Peace on Earth
- First English edition
- Author: Stanislaw Lem
- Original title: Pokój na Ziemi
- Translator: Elinor Ford with Michael Kandel
- Language: English
- Genre: Science fiction
- Publisher: Harcourt Brace
- Published in English: 1994
- Pages: 234
- ISBN: 0-15-171554-8

= Peace on Earth (novel) =

1985 novel by Stanisław Lem

Peace on Earth (Pokój na Ziemi /[ˈpɔkuj na ˈʑɛmʲi]/) is a 1985 science fiction novel by Polish writer Stanisław Lem. The novel describes, in a satirical tone, the ultimate implications of the arms race.

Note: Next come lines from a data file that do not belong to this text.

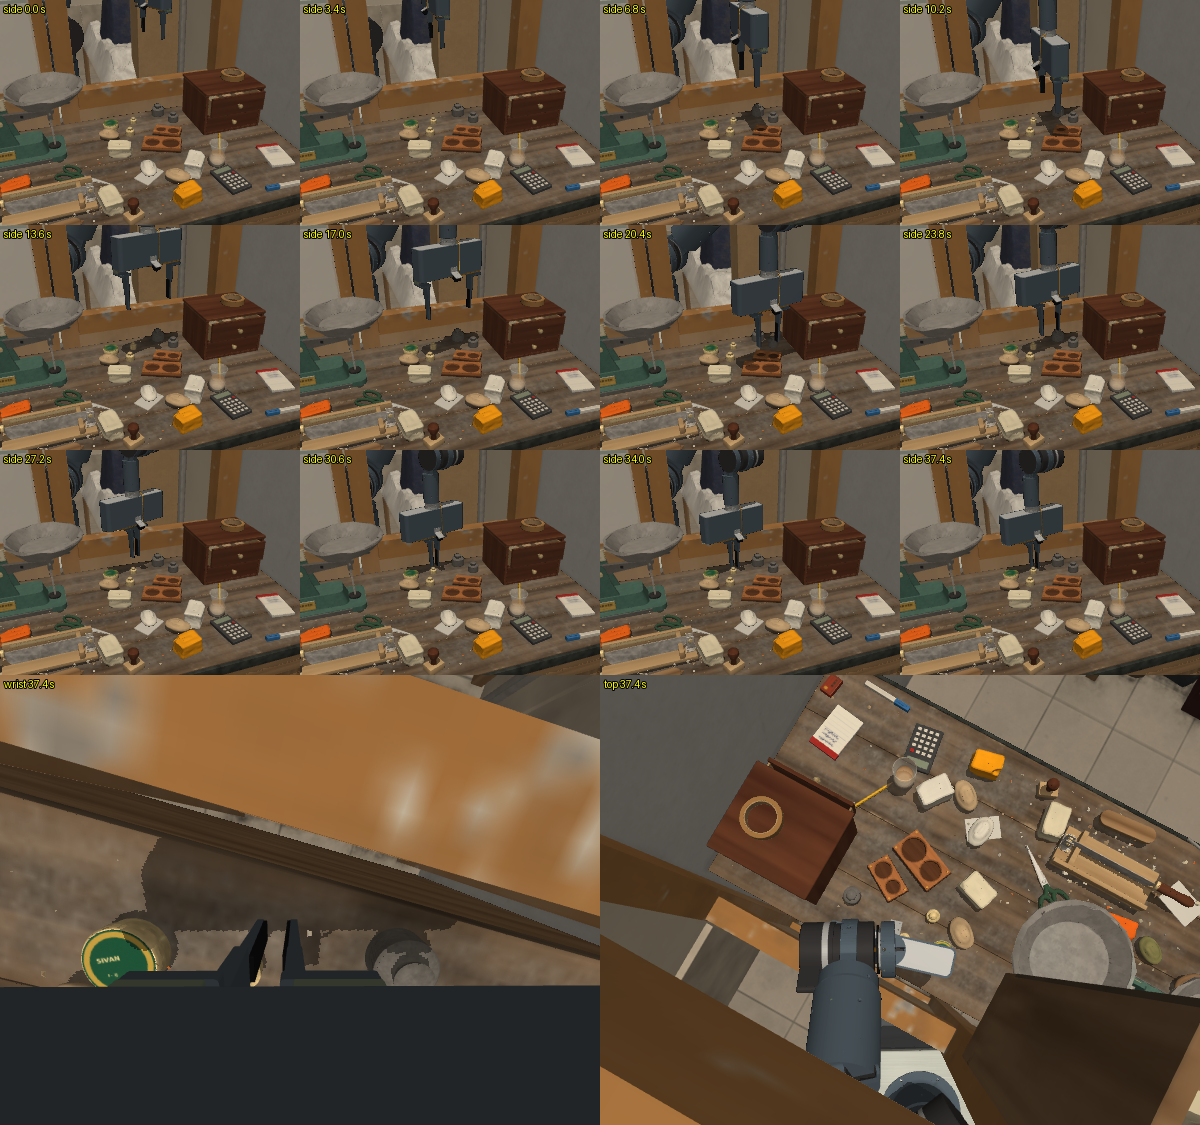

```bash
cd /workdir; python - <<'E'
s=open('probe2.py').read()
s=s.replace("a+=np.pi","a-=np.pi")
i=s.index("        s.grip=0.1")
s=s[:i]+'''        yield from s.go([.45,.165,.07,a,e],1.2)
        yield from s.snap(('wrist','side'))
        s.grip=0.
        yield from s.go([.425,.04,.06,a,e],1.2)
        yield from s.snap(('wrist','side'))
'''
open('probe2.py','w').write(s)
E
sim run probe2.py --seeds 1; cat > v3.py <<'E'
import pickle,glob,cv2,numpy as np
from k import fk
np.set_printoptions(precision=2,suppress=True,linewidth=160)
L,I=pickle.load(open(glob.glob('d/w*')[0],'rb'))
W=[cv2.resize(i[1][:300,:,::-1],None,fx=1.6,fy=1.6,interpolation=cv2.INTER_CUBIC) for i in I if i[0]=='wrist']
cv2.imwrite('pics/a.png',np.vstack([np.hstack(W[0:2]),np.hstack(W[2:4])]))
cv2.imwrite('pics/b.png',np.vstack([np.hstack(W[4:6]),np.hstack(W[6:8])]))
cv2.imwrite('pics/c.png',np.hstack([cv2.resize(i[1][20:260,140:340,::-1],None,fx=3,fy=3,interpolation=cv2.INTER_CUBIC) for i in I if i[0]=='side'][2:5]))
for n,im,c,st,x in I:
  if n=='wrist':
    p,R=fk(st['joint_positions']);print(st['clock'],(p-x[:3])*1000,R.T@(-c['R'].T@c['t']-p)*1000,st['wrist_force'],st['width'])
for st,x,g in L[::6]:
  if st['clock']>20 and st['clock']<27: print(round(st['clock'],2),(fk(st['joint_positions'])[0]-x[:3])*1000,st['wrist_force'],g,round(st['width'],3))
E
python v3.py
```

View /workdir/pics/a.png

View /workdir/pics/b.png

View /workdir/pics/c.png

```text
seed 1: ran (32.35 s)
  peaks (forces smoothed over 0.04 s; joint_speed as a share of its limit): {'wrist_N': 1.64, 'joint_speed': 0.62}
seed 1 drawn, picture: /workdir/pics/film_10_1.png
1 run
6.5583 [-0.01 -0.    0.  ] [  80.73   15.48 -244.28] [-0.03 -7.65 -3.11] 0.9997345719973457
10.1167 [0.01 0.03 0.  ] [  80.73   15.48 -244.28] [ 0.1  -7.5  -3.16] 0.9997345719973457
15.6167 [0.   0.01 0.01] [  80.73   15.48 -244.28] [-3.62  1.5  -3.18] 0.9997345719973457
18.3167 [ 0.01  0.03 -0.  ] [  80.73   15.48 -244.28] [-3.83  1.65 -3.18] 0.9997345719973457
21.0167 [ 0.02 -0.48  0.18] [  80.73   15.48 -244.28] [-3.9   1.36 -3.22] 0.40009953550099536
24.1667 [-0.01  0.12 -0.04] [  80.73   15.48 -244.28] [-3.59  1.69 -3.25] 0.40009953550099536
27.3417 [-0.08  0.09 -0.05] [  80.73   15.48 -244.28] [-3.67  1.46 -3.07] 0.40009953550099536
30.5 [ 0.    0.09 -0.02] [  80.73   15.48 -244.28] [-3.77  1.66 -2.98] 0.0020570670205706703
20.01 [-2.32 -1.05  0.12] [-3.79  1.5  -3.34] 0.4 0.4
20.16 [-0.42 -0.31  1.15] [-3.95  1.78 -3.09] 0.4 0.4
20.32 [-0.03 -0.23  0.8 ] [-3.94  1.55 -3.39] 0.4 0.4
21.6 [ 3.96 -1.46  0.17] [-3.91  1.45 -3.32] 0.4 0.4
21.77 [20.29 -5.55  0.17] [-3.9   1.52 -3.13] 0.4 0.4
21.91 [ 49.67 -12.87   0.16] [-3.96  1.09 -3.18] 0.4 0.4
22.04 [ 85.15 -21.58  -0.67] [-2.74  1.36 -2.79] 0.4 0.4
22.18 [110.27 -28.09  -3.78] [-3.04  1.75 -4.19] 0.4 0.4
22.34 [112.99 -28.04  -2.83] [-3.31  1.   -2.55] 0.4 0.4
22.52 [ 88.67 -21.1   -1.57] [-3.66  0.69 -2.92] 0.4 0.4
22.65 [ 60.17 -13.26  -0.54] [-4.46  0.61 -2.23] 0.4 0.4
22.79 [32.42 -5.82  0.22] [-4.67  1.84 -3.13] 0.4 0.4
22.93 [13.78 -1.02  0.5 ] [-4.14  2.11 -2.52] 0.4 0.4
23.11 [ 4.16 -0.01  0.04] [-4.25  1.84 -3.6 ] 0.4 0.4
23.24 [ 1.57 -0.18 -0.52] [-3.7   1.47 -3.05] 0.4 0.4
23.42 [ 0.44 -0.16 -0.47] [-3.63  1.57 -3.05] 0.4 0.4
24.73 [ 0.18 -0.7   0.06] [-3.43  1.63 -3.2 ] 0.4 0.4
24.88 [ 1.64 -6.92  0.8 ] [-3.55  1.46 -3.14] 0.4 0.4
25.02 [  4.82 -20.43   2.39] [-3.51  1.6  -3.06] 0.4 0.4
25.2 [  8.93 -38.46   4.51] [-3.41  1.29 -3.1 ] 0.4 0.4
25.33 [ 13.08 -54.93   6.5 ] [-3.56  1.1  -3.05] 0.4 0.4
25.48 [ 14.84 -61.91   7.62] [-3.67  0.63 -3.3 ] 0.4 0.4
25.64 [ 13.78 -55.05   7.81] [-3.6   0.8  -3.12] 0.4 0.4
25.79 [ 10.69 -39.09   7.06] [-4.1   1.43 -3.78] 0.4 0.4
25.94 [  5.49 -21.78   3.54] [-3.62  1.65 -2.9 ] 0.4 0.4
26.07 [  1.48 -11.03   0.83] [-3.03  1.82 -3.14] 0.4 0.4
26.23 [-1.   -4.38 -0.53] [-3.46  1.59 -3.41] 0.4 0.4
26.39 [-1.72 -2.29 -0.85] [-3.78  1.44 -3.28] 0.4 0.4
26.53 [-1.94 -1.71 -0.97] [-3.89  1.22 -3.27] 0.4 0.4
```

It is a continuation of the adventures of Ijon Tichy.

== Plot summary==
The evolution of artificial intelligence has allowed major world powers to sign a rather curious treaty: the Moon is divided into national zones (proportional to each nation's Earth real estate) and all weapons development and production must be moved there to be handled by factories. This is supposed to completely demilitarize Earth, achieving the long-sought dream of world peace. A MAD stabilizing factor is apparently preserved by the ability of countries, in case of war, to quickly ship weapons down from the Moon.

Unknown to most people, a problem arises. The ever-increasing amount of autonomy given to Moon's automata, in order to conduct more-effective espionage in neighbors' nation facilities and also to defend one's own, leads to localized robotic conflicts on the Moon's surface. Eventually, after a number of events, there is a total discontinuation of any communication with the Moon. After a number of failed expeditions to reveal the truth on what is going on beneath the Moon's surface, Ijon Tichy is called to the rescue.

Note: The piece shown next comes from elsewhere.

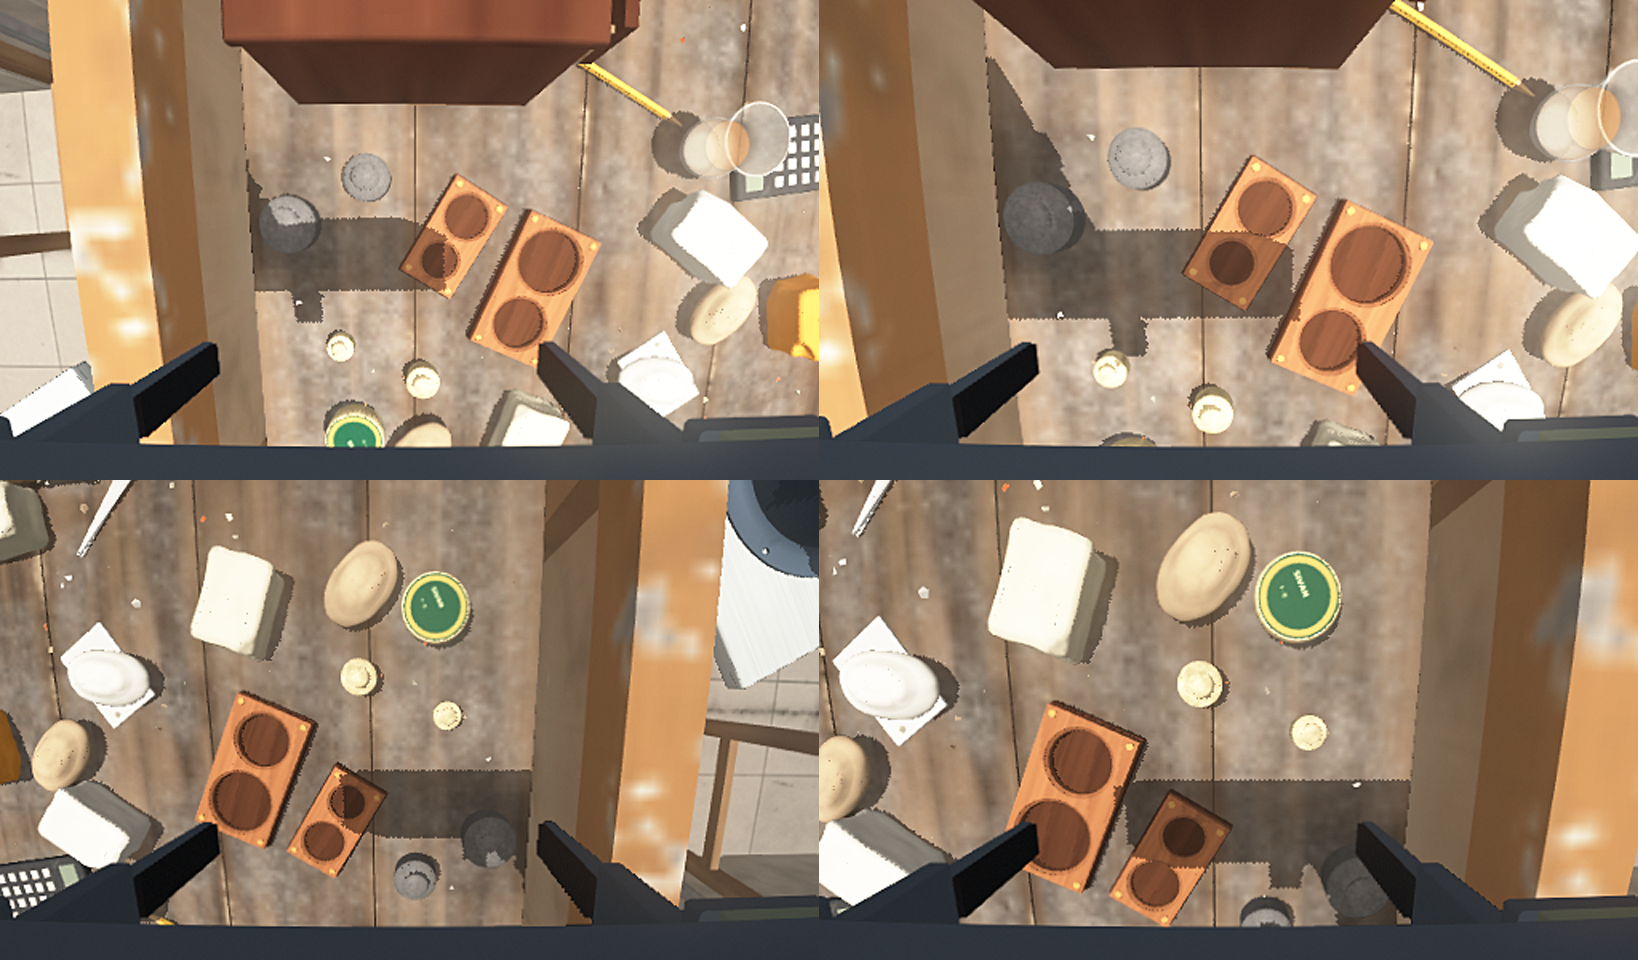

Right before the return he was hit by a laser weapon which has led to his callosotomy. The resulting split personality leads to his inability to communicate properly both with the people and between the two "alter egos". This results in a good deal of slapstick comedy, e.g., involving hilarious conflicts between Tichy's left and right hand or leg. With the help of his friend, professor Tarantoga, he eventually succeeds in talking to himself.

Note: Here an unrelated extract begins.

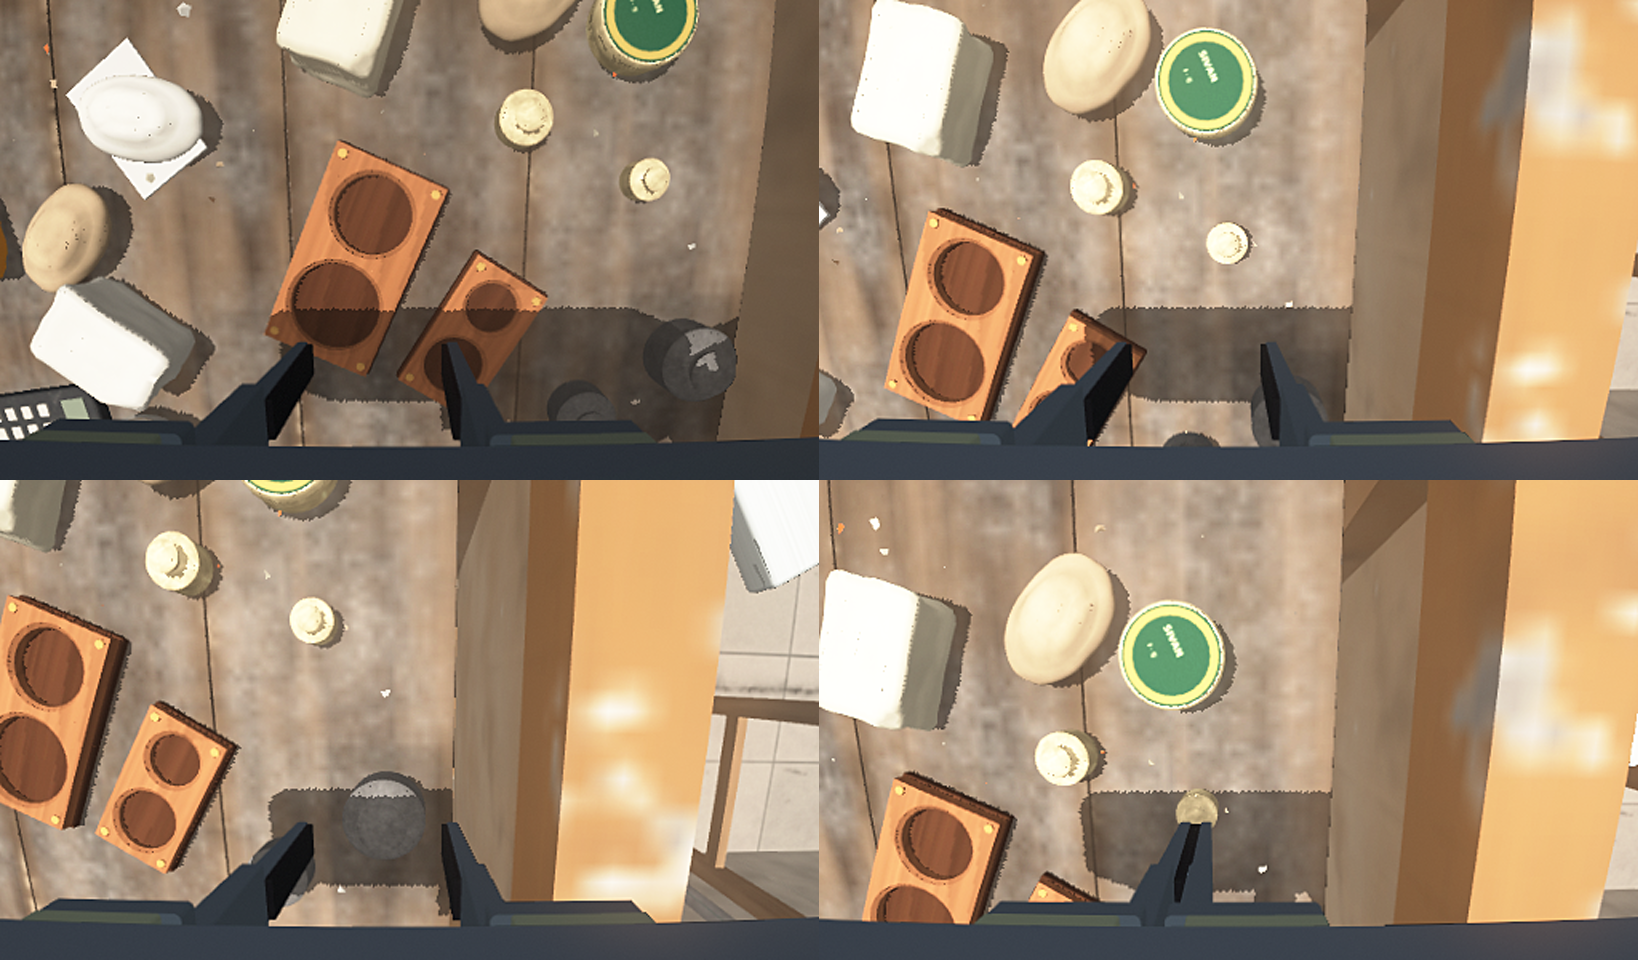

Another consequence of Tichy's visit is that he accidentally brings to the Earth particles of mysterious Moon dust, which turns out to be the result of military-robotic "necroevolution", described in Lem's novel The Invincible and which brings a quiet devastation of the whole Earth's technological infrastructure and information stored in it.

==Commentary==

The title of the novel is borrowed from the title Pacem in terris encyclical issued by Pope John XXIII, and Orliński suggests that the plot was reflecting Lem's worries about the contemporary political situation. However Lem himself wrote that contrary the impression, the intention of the book was not political fiction, but it was an attempt to envision a situation when two independent consciousnesses evolve in one brain. He explained that to this end he undertook an extensive study of professional literature and as a result the background of this plot element was 80% scientific and 20% fictional invention.

Wojciech Orliński notes that the novel is a fabularization of the ideas put forth in the Library of the 21st Century, Lem's faux review of the (non-existing) book "Weapon Systems of The Twenty First Century or The Upside-down Evolution". In fact, in Chapter 2 Tichy reads this book.

Jerzy Jarzębski observes that the finale of the novel involving the destruction of information resembles the finales of several other Lem's novels: Professor A. Dońda, The Invincible, and Memoirs Found in a Bathtub.

== Publication history: first prints ==
Finished in 1984, it was first published in Sweden in 1985 under the title Fred på jorden by Brombergs, translated by Martin von Zweigbergk, ISBN 91-7608-270-9

In 1986, Hubert Schumann's German translation was published simultaneously in East Germany as Der Flop by Volk und Welt, ISBN 3353000186. and in West Germany as Frieden auf Erden by Insel Verlag, ISBN 3-458-14510-9.

The first edition in Poland by Wydawnictwo Literackie was in 1987, ISBN 83-08-01605-7

The first Russian translation (Мир на Земле) was published in the literary magazine Звезда Востока (Star of the East) in Uzbek SSR in 1988, issues 9 and 10, translated by И. Левшин and К. Душенко. In book form it was published in the collection Операция «Вечность» [Operation "Eternity"], Mir Publishers, ISBN 5-03-001177-3, pp. 19–272 ISBN 83-08-01605-7 translated by Е. Вайсброт.

It was translated into English in 1994.